The Queen's Gambit
2020 - United StatesIt could not have been an easy "pitch": set in the high octane world of competitive chess, The Queen's Gambit is the story of a wholly fictional female player in the 1950s and 60s. Orphaned, she learns to play chess and turns out to be very good at it. She eventually gets adopted and wins a lot of chess matches. Then she loses a couple. Then she wins again. That is basically it.
There are no great twists or reversals or reveals, none of the stuff the scriptwriting books tell us really make a story exciting. There are no real villains or seemingly insurmountable obstacles. There is a subplot, and it cannot be called any more than that, about our heroine's apparent reliance on prescription medication and her drinking too much on occasion, but this is not at heart one of those powerful stories about overcoming addiction and alcoholism.
That The Queen's Gambit, having broken all the rules, was such a big hit with viewers and critics alike is due simply to it being a beautiful piece of craftsmanship - in its storytelling, its playing, and its production.
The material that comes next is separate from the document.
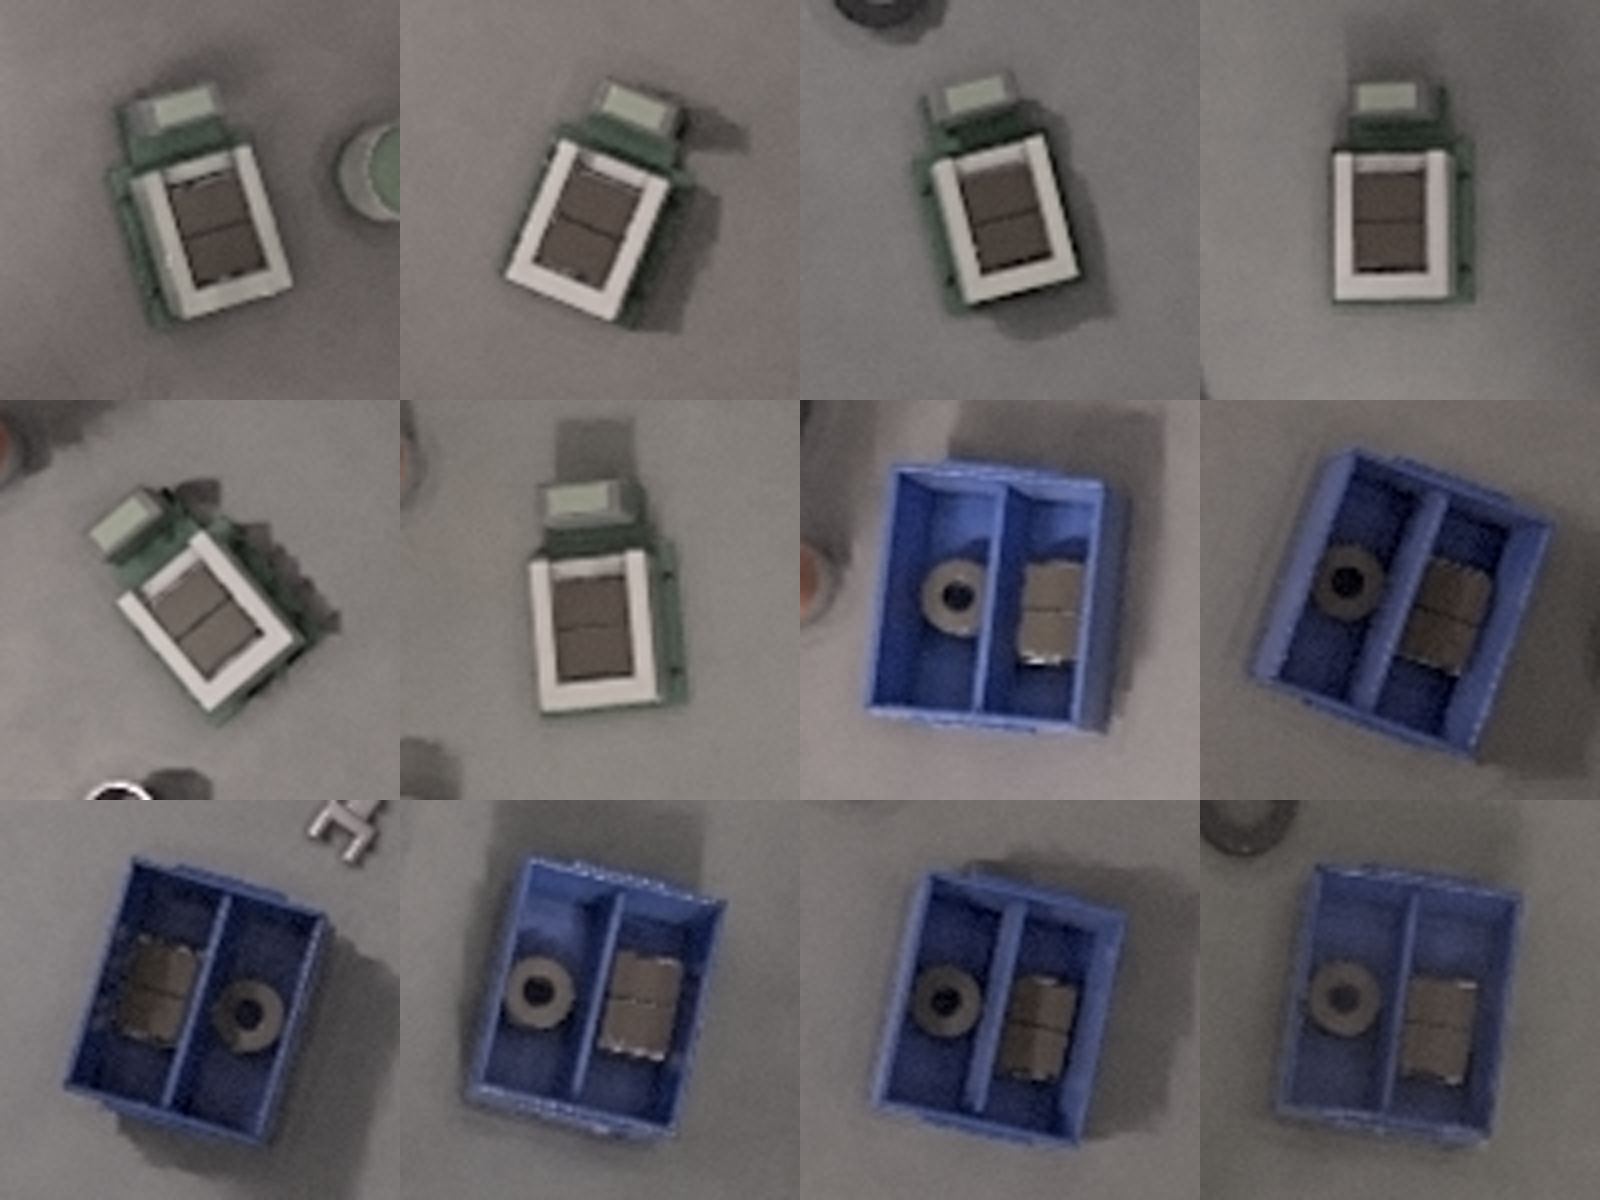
Apart from the easy to forget fact that its protagonist, Beth Harmon, is fictional, the structure of The Queen's Gambit is that of an old fashioned "biopic" or "miniseries" about a real person. The familiarity of this structure actually tricks us into thinking of Beth as a real person even when we know she is not. The absence of all those dramatic twists and reversals helps this process and actually makes the story more compelling. Audiences have become so used to those crude devices that they see them coming a mile away. We take it for granted that we are going to be surprised so that it comes as a surprise, a pleasant surprise, when things work out as they probably would in the real world.
The script seems to toy quite deliberately with our expectations. We think we know where it is going when we see the stern looking ladies at the dour orphanage, the old janitor who looks like a creepy loner, and the beaten down adoptive mother whose dreams have been destroyed. We are wrong, sometimes very wrong.
One of the great strengths of the characterisation is that it understands that hardly anyone is totally evil, and most people like to think of themselves as kind and helpful. There is nothing cruel about those stern ladies: they are doing a difficult job and their discipline is not unreasonable; their routine use of tranquilizers on young children, shocking as it now seems, was urged by "expert" opinion at the time; and when the director of the orphanage says it is not right for a young girl to spend so much time playing chess in the basement with the janitor, one can see her point of view - and then she immediately suggests alternative arrangements. The lonely janitor hides a truly noble soul. Instead of sinking into bitterness and imposing it on Beth, the adoptive mother helps her reach for own dreams.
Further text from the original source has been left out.